We need a proper theory for explaining how life (and the semantically rich genetic code) could have got started on Earth even given billions of years, something which is actually quite difficult to do, given reasons discussed here. In this light a new theory trying to squeeze an origin of life into a six million year time frame (less than one percent of the time it took on Earth) is rather laughable. But I understand the appeal to certain minds, the attraction of trying to minimize the difficulty of explaining the origin of life by suddenly imagining it occurring 200 times faster. It's kind of like a man saying to his skeptical girlfriend: “You don't think I'll become a millionaire in 30 years? I'll become a millionaire in 3 months!”

I don't particularly object to Loeb advancing a very farfetched theory. When it comes to theories, I say: let a hundred flowers bloom; the more, the merrier. I am bemused, however, by Loeb's grandiose pretensions in which he suggests that his theory is some big intellectual breakthrough. “It’s almost like a Copernican  revolution in our thinking about life,” Loeb says. Fancy that: Abraham Loeb, the new Copernicus!

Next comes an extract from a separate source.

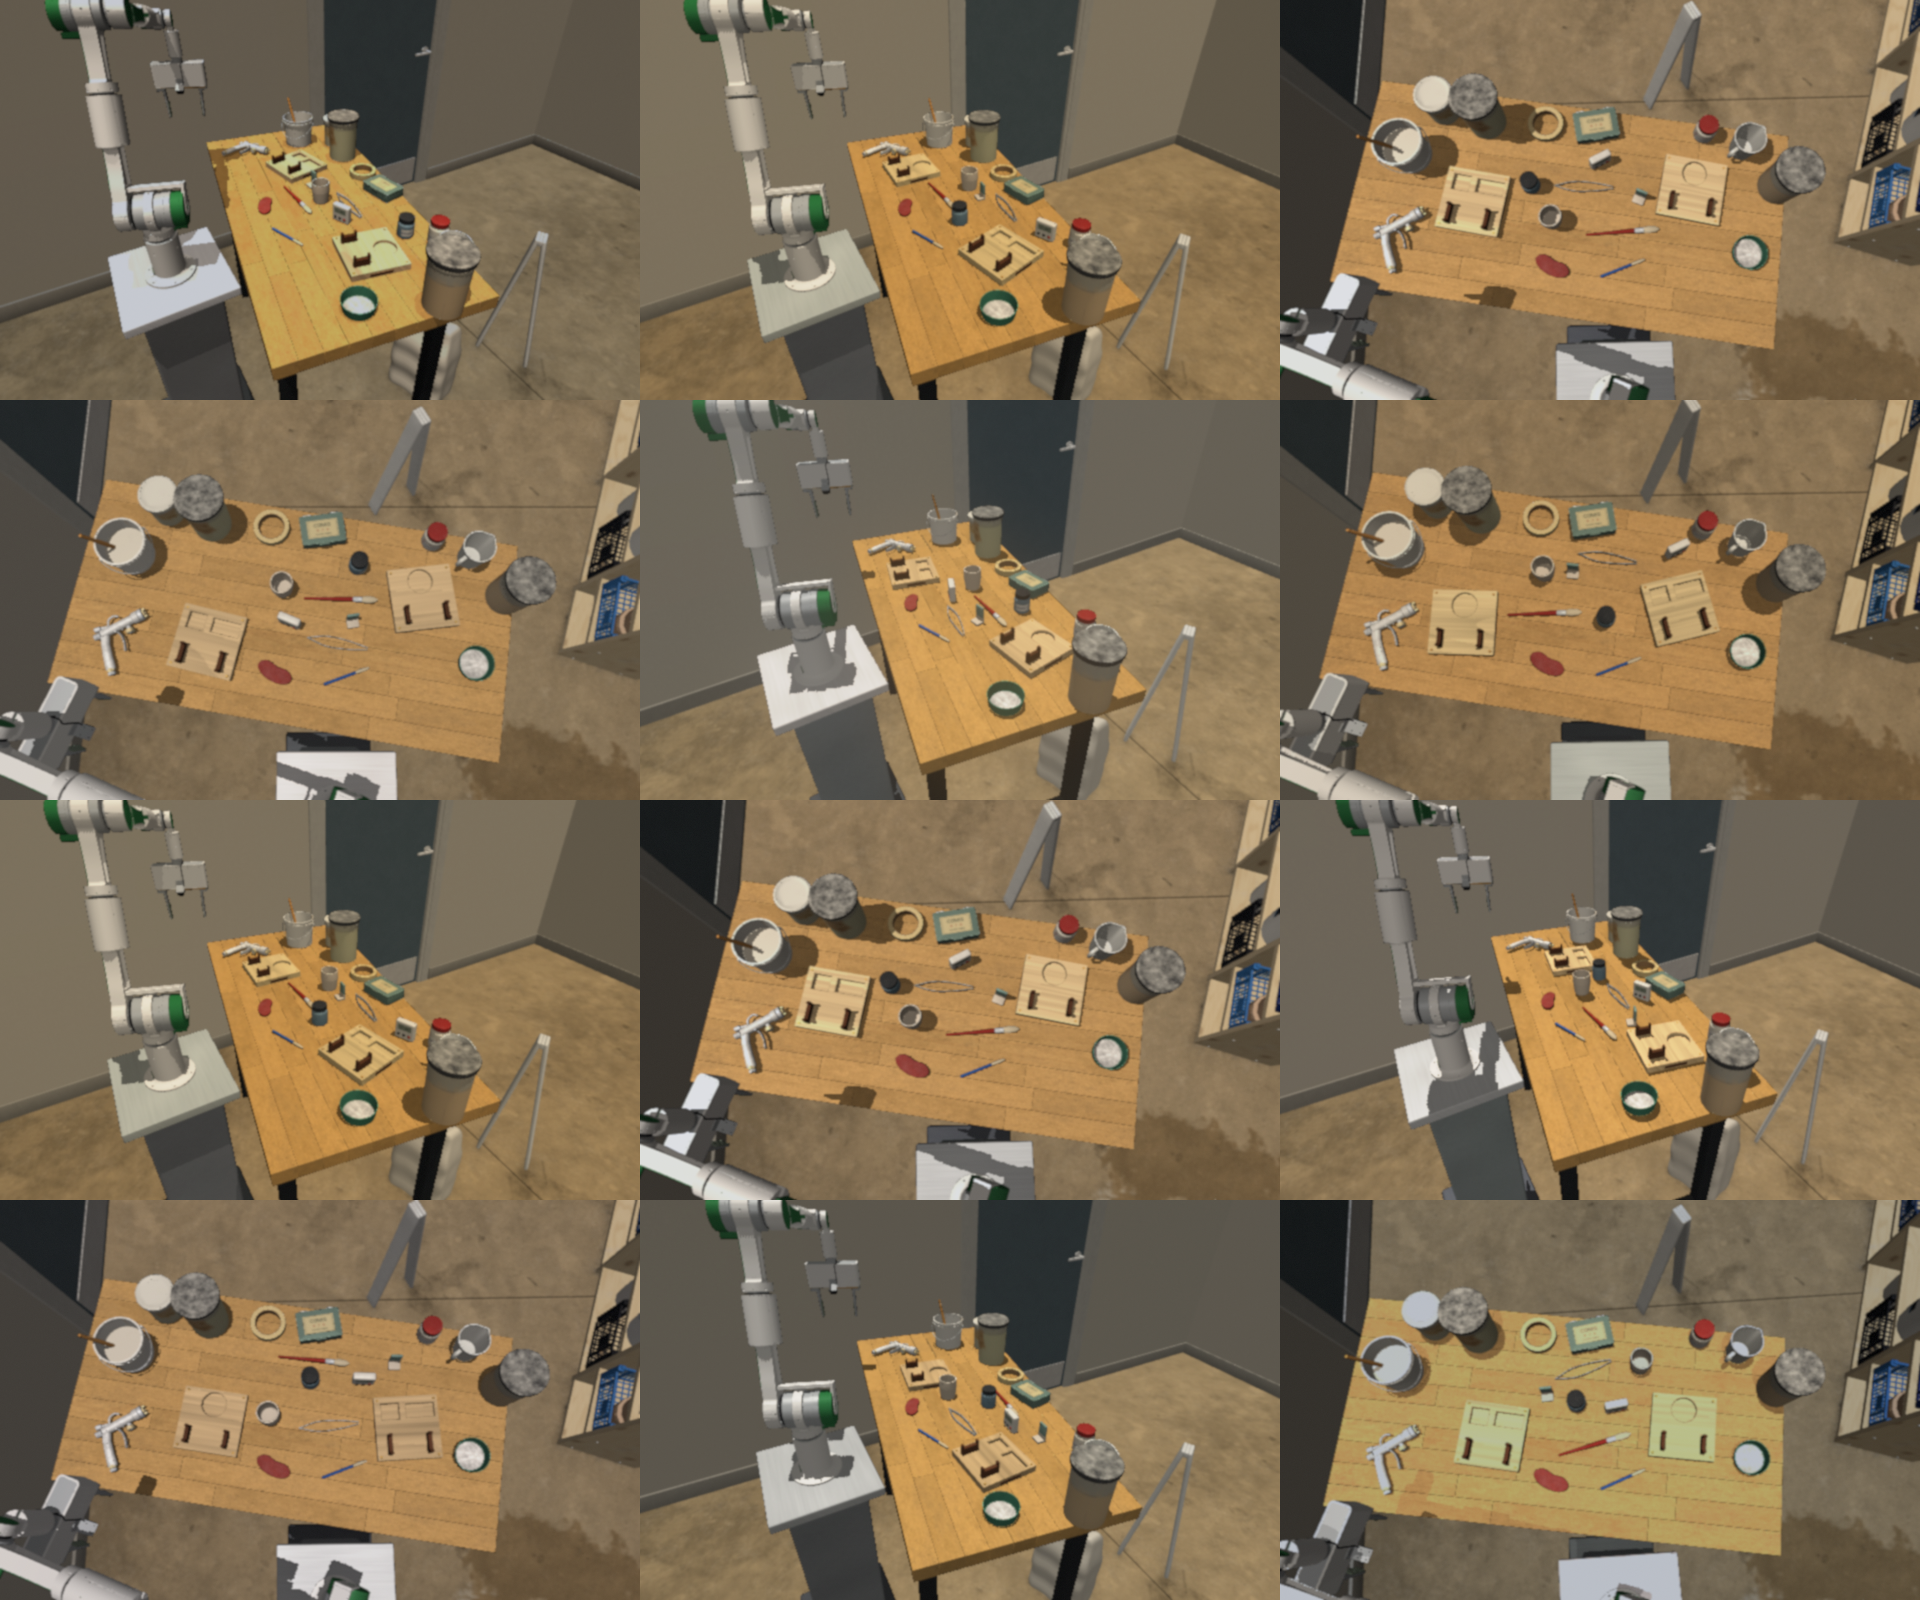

But far from being some great intellectual breakthrough, Loeb's theory is of little significance. One reason is that it is neither falsifiable nor verifiable. We could never possibly falsify the idea that life arose somewhere in the billions of galaxies between 10 and 17 million years after the Big Bang. We could also never verify such a theory.

For such a theory to be verified, we would need to find fossil traces that life had arisen shortly after the Big Bang. We couldn't find that in our solar system, since our solar system is less than 5 billion years old. We also could not find such fossil traces if we visited any other solar system. As there is absolutely no fossil evidence of life during the first billion years of earthly history, we can conclude that any life that appeared a few million years after the Big Bang (and disappeared a few million years later, when the background temperature became colder) would not have left behind any traces that someone could detect billions of years later. Any such life would at best be pre-cellular life such as self-reproducing molecules, something too primitive to leave behind fossil remains.

Loeb's theory doesn't explain anything, doesn't predict anything, and it also has no important implications. Since his theory imagines a relatively short “epoch of habitability” lasting only six million years near the beginning of the universe (which is merely a “one-night stand” from the standpoint of a 13-billion year cosmic history), the theory does not have any implications for the overall likelihood of life's current existence in the universe.

Loeb's theory is therefore a kind of insignificant curiosity, an idea without any deeper meaning, a sterile idea that we will never be able to confirm or disprove. Far from being the start of a new Copernican revolution, his theory seems to be a dead end.